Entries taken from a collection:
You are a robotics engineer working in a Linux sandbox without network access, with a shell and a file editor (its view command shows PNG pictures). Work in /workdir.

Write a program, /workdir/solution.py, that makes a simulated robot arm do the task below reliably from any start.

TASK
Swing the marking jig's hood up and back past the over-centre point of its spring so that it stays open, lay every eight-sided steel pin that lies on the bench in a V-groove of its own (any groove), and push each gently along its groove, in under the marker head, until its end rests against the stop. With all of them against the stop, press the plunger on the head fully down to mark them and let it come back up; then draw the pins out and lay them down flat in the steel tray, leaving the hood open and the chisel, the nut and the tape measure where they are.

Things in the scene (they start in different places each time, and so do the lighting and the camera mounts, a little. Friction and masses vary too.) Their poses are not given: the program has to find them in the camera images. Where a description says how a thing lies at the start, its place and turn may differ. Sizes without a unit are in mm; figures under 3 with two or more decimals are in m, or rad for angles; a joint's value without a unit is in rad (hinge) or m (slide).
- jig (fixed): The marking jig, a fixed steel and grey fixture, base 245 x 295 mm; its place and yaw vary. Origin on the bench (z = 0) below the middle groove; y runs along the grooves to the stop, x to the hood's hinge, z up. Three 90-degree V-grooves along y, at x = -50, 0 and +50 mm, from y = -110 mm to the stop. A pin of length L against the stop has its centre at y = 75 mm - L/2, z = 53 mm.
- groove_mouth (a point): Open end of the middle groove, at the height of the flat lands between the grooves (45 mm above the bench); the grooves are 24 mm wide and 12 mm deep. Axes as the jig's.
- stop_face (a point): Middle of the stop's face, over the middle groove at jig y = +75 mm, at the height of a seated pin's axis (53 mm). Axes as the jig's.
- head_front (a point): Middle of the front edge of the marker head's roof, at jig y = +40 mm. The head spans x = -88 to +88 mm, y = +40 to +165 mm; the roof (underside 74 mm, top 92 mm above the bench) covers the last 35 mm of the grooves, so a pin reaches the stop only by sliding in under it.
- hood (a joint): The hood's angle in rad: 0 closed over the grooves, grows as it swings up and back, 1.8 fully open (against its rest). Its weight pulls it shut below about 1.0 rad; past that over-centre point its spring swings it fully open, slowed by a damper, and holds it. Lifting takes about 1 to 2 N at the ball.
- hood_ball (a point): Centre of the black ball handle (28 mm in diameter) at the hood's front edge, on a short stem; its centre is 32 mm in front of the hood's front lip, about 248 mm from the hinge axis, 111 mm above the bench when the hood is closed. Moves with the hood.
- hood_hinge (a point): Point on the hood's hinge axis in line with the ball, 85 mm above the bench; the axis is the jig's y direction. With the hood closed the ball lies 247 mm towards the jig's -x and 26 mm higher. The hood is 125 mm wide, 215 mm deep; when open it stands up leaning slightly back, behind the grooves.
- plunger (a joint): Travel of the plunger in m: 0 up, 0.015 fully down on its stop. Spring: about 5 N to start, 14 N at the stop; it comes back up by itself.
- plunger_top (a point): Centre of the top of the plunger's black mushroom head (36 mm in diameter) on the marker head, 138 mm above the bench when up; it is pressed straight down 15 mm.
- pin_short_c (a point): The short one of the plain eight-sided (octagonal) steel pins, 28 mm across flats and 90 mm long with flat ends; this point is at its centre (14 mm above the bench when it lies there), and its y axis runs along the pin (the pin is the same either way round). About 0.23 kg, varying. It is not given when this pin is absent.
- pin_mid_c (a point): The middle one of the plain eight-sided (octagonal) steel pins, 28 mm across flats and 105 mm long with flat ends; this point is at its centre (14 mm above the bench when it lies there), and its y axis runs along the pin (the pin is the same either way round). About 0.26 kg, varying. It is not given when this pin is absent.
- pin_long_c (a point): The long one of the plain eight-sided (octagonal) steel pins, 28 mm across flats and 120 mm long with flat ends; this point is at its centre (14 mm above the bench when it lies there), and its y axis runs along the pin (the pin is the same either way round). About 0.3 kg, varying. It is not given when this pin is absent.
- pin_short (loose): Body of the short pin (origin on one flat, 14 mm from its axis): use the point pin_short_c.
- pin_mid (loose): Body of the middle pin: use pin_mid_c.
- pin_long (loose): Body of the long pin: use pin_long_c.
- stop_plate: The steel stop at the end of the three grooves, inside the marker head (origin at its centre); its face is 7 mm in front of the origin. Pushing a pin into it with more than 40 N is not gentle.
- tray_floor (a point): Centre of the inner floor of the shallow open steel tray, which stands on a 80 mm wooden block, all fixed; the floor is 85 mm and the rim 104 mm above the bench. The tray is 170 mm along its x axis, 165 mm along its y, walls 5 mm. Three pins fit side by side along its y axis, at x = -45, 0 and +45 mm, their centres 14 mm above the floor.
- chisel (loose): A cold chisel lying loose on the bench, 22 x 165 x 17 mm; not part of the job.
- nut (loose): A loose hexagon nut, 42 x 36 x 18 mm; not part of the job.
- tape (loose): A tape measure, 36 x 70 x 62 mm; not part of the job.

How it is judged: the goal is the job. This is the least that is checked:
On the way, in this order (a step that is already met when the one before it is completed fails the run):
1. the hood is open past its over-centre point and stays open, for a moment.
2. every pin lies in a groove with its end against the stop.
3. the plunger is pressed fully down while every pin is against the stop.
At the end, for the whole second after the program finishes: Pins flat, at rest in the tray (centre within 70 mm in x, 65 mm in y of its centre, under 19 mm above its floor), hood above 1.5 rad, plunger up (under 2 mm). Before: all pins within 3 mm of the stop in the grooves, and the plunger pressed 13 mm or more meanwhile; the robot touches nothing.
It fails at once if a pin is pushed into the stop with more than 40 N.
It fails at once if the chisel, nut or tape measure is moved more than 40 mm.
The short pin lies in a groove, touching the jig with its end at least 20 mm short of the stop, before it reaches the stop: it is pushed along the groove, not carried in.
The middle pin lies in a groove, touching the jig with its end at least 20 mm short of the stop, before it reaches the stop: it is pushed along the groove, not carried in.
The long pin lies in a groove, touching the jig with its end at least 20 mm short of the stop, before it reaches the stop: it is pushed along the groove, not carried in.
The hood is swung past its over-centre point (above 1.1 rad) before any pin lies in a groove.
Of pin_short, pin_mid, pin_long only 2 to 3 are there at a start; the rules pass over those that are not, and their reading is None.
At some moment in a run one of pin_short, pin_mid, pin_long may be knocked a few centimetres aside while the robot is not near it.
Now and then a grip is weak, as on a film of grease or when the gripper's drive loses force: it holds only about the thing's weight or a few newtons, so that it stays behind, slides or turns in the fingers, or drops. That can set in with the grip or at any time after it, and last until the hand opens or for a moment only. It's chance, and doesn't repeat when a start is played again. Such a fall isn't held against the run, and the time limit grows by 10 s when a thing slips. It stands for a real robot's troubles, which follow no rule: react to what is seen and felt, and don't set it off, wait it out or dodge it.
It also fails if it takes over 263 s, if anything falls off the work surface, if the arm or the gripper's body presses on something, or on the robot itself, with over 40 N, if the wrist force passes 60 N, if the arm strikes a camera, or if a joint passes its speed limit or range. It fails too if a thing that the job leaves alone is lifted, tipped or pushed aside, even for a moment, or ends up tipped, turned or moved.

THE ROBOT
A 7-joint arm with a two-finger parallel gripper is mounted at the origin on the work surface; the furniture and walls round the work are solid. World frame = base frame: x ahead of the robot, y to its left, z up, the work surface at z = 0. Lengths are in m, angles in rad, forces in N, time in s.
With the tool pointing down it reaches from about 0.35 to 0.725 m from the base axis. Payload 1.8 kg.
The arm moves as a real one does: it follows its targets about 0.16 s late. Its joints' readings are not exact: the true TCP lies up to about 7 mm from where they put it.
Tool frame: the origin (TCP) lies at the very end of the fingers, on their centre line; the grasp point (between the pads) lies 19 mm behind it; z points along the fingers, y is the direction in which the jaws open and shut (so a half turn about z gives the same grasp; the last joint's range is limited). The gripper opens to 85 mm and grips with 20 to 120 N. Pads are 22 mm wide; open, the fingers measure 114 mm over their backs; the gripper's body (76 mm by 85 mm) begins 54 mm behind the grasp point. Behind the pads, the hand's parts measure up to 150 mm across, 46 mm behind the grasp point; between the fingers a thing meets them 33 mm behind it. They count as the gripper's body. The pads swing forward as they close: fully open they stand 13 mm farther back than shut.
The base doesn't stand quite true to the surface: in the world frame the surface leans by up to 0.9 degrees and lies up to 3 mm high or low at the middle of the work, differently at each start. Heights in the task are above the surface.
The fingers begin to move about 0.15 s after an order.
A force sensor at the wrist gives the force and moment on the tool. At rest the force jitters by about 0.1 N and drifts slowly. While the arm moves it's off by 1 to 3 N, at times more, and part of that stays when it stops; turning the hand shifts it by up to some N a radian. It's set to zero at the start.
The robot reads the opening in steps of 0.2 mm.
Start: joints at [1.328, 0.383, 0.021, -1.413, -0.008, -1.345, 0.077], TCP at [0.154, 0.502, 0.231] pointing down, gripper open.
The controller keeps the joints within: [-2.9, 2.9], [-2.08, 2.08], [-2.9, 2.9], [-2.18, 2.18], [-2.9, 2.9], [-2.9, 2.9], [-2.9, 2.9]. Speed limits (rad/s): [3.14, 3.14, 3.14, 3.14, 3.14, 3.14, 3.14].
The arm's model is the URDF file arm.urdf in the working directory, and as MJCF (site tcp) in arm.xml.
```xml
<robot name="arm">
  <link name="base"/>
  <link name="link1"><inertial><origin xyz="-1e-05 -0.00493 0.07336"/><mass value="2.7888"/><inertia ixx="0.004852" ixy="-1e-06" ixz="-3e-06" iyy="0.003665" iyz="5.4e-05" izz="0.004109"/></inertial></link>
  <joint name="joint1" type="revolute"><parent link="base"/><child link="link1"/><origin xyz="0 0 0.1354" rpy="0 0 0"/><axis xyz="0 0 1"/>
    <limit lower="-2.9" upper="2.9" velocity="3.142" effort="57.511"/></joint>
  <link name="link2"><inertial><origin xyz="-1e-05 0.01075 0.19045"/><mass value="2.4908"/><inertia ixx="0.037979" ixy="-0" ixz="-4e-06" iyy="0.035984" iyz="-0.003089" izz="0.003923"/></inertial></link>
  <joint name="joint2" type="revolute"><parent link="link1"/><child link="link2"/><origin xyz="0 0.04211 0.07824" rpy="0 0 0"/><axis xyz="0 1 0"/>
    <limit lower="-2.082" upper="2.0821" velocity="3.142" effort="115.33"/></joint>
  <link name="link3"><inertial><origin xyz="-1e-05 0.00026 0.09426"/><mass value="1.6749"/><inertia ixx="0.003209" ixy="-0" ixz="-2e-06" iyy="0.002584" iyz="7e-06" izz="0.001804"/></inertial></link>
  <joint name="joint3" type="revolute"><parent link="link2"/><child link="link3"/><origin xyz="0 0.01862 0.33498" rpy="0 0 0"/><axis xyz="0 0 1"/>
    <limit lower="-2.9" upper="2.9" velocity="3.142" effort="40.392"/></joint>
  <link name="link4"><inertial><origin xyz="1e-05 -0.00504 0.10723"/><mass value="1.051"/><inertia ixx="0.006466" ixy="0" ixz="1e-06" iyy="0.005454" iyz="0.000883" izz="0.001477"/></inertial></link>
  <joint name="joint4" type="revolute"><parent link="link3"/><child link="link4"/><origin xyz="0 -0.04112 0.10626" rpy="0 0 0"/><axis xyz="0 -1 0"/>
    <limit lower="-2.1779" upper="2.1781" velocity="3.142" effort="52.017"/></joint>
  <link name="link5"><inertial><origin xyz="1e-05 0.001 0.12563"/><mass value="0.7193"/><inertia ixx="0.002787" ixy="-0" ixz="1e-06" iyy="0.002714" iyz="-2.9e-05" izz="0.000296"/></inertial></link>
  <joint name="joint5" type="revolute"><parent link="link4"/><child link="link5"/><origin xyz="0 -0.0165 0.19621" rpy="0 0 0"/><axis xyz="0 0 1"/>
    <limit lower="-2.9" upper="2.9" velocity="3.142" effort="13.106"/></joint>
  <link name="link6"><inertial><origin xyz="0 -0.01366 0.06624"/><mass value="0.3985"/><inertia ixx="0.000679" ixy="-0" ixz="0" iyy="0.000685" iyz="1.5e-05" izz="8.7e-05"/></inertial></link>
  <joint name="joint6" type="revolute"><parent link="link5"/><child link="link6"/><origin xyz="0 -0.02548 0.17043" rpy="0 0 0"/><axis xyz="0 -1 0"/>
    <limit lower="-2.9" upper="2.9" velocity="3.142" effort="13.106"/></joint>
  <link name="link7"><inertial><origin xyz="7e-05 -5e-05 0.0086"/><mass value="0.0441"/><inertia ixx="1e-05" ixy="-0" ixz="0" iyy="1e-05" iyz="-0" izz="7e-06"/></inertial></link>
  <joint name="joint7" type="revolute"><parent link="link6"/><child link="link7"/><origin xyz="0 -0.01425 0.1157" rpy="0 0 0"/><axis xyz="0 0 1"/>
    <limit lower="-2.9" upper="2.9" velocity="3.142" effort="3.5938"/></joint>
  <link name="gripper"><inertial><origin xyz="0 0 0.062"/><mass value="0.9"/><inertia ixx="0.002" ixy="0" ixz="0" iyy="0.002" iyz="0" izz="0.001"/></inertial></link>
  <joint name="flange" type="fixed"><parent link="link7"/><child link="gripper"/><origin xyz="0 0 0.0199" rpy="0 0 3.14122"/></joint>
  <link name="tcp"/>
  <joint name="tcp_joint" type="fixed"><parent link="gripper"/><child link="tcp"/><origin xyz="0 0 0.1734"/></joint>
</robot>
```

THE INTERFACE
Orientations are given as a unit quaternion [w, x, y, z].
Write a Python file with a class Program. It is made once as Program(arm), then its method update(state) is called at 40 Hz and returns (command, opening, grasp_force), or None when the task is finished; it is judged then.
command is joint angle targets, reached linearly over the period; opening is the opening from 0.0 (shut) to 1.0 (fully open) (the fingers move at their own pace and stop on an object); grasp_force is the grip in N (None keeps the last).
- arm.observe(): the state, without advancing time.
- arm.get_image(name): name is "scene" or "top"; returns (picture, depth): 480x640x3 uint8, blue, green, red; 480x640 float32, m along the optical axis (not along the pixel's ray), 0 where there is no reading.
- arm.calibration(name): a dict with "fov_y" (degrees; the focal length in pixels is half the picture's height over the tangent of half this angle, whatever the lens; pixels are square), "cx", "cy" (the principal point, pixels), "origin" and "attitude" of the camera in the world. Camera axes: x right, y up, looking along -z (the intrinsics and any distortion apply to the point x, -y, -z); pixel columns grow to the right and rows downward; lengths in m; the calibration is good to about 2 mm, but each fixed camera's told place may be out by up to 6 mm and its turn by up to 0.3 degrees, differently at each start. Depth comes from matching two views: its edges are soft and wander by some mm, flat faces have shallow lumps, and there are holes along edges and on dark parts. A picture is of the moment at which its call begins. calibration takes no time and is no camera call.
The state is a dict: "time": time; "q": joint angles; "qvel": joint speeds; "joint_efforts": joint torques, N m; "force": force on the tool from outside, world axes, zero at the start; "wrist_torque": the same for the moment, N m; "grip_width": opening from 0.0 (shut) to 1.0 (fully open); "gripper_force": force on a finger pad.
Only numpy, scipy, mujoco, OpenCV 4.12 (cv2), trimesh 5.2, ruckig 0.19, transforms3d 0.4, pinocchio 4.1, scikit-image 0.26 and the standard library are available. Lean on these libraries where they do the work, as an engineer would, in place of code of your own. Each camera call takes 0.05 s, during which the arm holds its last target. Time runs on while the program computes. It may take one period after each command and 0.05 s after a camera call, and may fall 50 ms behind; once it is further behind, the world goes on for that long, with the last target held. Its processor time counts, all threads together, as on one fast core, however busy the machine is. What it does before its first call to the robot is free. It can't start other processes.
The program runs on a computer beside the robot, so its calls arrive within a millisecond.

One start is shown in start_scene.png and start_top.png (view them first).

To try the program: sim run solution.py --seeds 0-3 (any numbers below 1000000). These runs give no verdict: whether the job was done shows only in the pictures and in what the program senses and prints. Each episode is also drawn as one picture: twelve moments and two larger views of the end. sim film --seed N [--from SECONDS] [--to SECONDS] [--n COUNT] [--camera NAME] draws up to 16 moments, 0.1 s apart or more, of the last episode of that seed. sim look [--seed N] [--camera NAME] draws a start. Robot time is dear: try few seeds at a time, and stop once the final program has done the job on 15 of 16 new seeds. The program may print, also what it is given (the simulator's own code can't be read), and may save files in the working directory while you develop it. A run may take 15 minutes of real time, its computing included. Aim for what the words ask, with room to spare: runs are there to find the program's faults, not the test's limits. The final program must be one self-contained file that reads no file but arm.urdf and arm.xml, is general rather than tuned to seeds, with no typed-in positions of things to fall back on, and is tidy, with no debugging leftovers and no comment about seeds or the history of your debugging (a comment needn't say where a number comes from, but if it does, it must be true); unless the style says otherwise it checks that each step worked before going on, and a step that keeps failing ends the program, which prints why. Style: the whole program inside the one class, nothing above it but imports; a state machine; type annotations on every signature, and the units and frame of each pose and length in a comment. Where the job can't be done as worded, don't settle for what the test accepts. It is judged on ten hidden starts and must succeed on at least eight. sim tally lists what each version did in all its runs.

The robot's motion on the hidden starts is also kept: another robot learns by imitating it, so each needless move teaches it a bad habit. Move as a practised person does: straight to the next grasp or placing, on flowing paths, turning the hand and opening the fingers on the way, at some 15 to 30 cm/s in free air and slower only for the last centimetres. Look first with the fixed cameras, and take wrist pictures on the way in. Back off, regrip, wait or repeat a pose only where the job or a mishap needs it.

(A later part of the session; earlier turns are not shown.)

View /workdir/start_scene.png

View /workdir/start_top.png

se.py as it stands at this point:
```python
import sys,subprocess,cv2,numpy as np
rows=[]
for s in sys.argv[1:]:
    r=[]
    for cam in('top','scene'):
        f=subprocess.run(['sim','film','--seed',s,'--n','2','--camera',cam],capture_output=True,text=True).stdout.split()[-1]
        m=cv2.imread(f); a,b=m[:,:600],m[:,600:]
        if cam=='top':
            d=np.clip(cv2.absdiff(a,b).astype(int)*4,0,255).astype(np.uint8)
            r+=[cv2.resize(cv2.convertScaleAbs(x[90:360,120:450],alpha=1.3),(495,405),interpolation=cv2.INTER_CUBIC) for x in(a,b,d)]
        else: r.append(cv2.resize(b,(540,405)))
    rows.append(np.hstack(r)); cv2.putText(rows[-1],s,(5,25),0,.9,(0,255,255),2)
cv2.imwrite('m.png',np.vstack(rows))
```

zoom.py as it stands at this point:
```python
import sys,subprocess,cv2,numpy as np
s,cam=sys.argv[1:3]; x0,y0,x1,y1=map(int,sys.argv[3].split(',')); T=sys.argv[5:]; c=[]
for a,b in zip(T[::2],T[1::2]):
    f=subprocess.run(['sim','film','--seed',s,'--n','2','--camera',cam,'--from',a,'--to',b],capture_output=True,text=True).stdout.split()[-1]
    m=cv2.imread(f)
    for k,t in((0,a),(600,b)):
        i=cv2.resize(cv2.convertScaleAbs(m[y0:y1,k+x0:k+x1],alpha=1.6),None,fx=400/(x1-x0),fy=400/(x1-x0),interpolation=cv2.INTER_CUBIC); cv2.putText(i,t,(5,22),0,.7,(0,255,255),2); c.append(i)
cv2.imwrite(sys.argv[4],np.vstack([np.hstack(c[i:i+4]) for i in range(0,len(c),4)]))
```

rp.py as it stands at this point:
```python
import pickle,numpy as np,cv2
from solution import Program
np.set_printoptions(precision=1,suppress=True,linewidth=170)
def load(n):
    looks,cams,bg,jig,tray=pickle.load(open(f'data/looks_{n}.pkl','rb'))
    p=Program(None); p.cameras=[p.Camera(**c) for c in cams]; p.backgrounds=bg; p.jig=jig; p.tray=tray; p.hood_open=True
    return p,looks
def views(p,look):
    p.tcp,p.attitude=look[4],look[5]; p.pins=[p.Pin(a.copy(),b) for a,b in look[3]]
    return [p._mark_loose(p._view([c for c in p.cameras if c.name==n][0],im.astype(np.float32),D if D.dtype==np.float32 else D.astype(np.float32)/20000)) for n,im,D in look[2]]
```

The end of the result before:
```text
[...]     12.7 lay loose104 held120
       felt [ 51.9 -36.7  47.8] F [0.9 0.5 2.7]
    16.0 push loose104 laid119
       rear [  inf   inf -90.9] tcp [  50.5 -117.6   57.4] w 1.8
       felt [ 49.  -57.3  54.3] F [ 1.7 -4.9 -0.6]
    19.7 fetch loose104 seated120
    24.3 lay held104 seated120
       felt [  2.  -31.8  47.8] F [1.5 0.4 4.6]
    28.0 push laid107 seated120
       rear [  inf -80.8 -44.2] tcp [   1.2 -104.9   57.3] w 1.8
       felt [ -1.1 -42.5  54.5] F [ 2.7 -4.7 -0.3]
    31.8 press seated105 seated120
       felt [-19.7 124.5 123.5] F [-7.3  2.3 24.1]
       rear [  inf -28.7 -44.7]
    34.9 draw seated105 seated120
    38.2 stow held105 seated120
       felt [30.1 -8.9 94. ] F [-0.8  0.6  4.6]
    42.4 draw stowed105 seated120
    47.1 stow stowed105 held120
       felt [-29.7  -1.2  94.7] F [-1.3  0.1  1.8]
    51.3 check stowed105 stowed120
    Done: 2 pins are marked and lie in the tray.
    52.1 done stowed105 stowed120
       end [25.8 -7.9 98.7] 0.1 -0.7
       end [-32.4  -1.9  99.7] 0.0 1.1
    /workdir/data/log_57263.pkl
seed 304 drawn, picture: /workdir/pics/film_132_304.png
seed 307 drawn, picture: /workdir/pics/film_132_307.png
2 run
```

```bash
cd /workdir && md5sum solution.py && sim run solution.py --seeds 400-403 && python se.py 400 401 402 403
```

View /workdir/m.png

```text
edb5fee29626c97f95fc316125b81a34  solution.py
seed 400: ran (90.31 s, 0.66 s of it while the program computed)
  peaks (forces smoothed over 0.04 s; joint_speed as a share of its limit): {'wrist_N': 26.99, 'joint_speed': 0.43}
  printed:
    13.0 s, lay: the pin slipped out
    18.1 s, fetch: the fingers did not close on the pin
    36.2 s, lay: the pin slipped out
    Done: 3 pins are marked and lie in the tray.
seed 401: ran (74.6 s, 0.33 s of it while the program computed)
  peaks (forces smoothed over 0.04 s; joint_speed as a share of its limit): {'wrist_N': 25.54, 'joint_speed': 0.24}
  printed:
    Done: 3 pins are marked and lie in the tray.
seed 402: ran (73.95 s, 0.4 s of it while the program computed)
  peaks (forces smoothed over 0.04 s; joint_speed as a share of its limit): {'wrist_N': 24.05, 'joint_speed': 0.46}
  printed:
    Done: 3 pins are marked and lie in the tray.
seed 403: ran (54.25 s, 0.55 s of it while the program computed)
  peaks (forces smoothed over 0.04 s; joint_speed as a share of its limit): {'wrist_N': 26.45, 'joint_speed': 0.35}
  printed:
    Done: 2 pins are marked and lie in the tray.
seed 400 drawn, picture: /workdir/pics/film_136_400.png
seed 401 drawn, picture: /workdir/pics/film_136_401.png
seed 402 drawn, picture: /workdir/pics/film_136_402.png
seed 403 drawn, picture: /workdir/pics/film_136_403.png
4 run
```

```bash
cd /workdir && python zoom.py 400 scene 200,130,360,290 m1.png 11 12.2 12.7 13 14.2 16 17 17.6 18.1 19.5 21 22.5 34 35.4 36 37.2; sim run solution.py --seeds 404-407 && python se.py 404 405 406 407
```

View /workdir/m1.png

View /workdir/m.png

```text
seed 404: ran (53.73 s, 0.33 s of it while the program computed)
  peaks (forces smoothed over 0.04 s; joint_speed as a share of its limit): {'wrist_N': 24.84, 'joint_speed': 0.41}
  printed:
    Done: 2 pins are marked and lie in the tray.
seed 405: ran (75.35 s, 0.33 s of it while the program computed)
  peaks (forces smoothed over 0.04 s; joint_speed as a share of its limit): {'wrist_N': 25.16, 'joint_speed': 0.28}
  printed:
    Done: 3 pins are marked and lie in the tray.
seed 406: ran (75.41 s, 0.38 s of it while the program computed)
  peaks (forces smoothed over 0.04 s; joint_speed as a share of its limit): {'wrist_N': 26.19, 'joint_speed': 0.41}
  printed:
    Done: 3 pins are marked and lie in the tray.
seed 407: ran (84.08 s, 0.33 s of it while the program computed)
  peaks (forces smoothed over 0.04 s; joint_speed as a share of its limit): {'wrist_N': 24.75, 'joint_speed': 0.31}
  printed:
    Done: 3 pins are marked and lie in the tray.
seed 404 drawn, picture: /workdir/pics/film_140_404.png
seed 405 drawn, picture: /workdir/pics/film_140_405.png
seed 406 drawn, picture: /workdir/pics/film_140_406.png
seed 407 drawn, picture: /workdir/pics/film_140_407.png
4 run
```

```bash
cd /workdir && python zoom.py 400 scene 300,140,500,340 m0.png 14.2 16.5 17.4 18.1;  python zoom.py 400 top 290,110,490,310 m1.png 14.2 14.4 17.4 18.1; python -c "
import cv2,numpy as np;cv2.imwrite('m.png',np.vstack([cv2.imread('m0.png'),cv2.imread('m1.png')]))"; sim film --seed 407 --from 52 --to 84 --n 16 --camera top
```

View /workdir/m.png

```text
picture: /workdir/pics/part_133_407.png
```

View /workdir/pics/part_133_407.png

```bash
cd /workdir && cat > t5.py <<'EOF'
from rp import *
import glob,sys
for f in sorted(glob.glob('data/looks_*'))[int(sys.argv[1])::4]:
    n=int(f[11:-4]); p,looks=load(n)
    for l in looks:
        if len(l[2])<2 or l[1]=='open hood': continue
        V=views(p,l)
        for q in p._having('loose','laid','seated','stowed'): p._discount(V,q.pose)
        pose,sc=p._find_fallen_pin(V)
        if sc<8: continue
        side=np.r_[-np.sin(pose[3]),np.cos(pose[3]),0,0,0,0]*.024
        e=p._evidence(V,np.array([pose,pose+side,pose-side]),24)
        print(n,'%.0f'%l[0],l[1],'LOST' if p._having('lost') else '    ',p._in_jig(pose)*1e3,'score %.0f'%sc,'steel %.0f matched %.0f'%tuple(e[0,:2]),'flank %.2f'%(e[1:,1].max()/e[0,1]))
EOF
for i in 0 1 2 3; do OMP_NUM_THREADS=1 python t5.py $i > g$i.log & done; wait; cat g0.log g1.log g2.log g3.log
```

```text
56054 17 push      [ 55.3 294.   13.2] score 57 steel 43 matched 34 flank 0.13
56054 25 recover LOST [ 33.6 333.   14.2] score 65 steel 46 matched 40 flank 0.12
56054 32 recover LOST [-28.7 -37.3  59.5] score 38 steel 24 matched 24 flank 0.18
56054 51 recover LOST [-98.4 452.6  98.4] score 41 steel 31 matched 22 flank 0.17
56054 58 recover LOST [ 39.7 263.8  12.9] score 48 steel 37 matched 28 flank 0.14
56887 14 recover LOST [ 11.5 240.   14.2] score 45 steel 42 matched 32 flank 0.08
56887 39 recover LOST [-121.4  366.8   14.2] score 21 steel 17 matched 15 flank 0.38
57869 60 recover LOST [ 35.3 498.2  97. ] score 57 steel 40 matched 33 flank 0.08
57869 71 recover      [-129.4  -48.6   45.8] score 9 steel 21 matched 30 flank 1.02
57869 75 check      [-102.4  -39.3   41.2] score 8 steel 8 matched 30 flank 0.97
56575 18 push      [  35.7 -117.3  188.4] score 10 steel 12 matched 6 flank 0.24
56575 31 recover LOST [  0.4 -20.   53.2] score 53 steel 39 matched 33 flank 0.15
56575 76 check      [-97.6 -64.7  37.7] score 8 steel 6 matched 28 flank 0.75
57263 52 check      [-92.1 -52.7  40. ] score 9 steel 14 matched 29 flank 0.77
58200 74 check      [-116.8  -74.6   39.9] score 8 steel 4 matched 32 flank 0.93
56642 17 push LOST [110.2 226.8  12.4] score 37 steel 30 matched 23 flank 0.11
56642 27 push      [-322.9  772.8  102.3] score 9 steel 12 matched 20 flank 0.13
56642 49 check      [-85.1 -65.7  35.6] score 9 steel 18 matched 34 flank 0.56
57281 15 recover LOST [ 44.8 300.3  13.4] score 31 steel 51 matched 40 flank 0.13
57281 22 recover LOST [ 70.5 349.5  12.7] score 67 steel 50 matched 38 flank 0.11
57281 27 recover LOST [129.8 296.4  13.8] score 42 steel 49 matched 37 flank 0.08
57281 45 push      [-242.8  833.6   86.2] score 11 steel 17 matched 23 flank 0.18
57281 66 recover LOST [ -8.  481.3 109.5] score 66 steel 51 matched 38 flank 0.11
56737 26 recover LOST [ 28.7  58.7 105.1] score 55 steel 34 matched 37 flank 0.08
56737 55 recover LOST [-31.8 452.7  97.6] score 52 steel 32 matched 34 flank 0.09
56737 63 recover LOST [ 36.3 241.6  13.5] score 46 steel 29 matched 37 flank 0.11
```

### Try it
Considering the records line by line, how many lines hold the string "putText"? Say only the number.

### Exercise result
2